The trick is to understand that and then work with it, but so many self-help gurus seem to lack this fundamental understanding! A lot of the world’s ills are the direct consequence of the fear of new things, be it strangers, places or ideas.

For example, understand people need time to adjust and settle when they come to a new place, and don’t have an over-abundance of sweet treats around when you are tired or working hard. It takes time to change and form new habits so get support and accept that relapse and regression are normal. Not giving up and pushing through is the key to success. People need access to natural light and time in nature, sitting all day is terrible for us – we were designed to move. Our bodies need movement and our brains need challenge to grow.
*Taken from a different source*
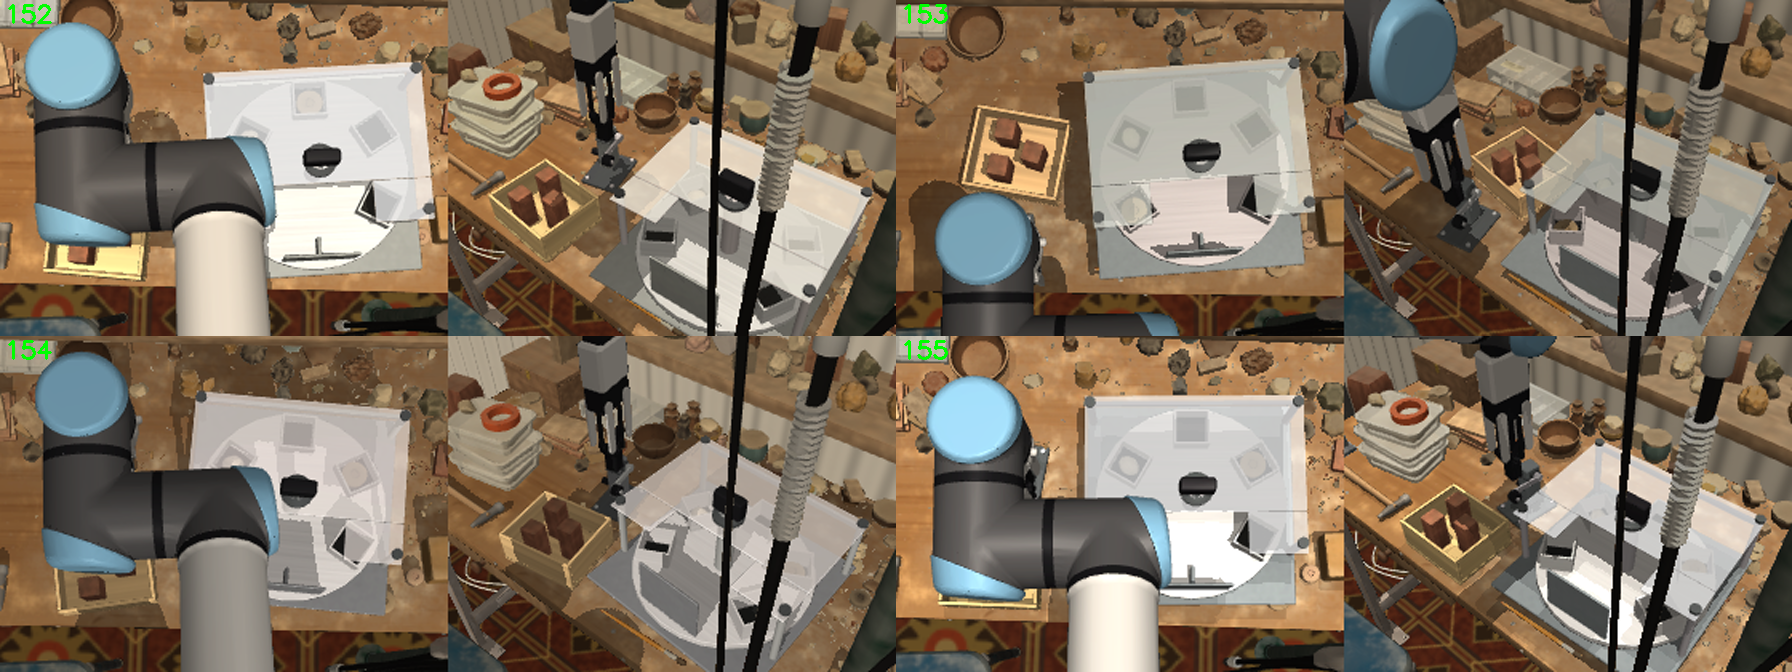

Working with our brain rather than against it is the key, so we need a life and society that recognizes what we are, and design our life and work around that.

Here are some resources that I have found invaluable for creating meaningful change. I can’t recommend Dr. Hanson enough and he has many strategies for creating positive change that works with our brain’s neural structure.

Dr. Rick Hanson – great website with lots of resources. I highly recommend his book “Hardwiring Happiness.”

The Power of Habit by Charles Duhigg – a brilliant book on understanding how our brain forms habits and how to change them.

Prof Robert Sapolsky – if you want to understand neurobiology and why we are the way we are, Robert Sapolsky is your man. Great books, talks and lectures.

Brain Bugs – How the Brain’s Flaws Shape Our Life by Dean Buonomano. A great read about how our brain’s evolved and why it works the way it does.